Illinois teachers: Don’t forget that every Tuesday is Pension Call Tuesday. We’ll post the phone number or email of an Illinois Representative and you make the call. “Our pension benefits are constitutionally protected. As Dick Ingram, the head of TRS said, there is no funding crisis. We have always paid our share. And it was a promise you made to the teachers of this state.”

Message to John Kass, Tribune columnist (Don’t we miss Mike Royko?). Why don’t you take a cut in pay. I mean your paper is in trouble and you can help. You want Chicago teachers to work for $4 an hour. We all should make a sacrifice. Right, John?

H/T to Jersey Jazzman: Goodnight Irene.

David Reber: Money matters.  Reality matters. Whether it’s closing the achievement gap or flying to Mars, giant leaps don’t come cheap.  And they don’t come because of magical thinking.

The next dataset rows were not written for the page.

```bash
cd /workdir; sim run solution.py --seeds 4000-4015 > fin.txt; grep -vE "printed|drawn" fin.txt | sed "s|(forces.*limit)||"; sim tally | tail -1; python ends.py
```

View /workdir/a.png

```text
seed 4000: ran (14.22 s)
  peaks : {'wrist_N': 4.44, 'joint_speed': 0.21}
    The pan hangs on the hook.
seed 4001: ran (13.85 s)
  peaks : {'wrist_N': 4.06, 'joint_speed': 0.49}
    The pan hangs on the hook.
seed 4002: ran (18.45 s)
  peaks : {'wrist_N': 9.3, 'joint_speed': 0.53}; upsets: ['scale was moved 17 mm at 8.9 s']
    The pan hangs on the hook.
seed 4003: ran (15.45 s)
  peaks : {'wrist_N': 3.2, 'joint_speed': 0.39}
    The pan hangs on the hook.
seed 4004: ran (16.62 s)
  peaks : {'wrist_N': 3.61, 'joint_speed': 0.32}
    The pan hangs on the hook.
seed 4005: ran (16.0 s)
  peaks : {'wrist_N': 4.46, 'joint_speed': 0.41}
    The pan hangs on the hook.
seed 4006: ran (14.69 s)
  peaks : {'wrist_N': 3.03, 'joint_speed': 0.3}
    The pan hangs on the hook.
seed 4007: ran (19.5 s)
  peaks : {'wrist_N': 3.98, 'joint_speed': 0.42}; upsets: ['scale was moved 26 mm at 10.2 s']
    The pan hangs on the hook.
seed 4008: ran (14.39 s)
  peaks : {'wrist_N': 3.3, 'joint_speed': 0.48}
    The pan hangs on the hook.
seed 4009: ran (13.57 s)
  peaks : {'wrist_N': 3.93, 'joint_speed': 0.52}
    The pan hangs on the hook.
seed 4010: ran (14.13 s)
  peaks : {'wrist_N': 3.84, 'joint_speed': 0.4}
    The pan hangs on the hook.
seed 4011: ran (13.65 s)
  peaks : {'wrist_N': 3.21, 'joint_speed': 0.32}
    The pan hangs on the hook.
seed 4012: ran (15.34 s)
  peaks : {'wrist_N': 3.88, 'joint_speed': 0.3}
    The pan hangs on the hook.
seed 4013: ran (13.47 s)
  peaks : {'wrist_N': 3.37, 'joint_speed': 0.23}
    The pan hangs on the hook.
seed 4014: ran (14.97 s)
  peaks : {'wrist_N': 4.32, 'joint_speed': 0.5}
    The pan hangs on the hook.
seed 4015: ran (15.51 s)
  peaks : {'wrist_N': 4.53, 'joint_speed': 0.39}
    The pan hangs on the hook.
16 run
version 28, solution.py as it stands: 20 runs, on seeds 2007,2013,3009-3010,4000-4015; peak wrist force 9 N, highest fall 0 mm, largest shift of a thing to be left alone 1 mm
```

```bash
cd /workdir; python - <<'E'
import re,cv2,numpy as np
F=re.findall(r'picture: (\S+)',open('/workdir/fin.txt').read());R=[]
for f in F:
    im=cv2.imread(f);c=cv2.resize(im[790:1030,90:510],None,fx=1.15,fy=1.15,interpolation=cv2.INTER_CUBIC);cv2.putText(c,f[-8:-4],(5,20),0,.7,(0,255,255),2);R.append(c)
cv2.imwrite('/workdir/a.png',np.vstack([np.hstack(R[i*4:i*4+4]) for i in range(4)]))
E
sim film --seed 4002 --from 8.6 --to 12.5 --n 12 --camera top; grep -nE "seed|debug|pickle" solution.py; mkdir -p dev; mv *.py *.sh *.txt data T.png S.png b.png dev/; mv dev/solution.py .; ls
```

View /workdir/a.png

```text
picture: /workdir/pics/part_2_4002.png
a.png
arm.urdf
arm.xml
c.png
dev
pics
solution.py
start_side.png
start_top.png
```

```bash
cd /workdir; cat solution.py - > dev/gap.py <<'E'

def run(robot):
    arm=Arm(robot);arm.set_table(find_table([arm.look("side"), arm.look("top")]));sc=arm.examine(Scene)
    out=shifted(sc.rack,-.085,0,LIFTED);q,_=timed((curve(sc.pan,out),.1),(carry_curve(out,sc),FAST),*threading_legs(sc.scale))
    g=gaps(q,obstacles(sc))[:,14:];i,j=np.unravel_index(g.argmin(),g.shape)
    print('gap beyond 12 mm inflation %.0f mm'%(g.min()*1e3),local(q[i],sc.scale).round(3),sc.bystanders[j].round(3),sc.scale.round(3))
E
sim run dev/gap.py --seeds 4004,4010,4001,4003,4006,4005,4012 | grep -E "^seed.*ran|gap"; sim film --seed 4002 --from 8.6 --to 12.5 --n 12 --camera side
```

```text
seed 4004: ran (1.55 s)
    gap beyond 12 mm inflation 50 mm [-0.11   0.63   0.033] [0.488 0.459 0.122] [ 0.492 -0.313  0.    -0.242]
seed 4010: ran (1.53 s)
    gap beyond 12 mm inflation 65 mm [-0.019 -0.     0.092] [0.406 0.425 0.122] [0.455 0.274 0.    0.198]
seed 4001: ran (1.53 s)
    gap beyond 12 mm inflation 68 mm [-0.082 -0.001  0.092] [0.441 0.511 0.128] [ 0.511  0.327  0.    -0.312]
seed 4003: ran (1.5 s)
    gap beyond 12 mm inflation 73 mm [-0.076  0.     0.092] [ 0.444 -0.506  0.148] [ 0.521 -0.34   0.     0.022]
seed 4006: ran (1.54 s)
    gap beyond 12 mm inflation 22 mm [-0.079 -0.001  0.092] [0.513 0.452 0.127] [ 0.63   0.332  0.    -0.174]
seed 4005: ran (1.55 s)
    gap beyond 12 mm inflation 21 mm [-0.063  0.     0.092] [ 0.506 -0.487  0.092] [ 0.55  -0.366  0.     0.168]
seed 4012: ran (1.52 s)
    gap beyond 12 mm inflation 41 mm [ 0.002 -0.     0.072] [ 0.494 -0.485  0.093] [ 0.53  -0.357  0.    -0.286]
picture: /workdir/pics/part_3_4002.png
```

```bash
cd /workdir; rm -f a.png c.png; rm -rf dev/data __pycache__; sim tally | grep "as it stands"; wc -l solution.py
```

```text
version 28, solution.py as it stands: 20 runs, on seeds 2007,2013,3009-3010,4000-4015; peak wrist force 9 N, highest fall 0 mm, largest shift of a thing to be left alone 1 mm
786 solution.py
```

That much should be obvious to anyone.  It’s not rocket science.

“Nick Ashford and Jerry Leiber created a soundtrack for a multi-racial America,” says Mark Naison.

In retrospect, the most consequential event of the past ten years may not have been 9/11 or the Iraq War but the looting of the American economy by those in power in Washington and on Wall Street. This was happening in plain sight—or so we can now see from a distance. At the time, we were so caught up in Al Qaeda’s external threat to America that we didn’t pay proper attention to the more prosaic threats within.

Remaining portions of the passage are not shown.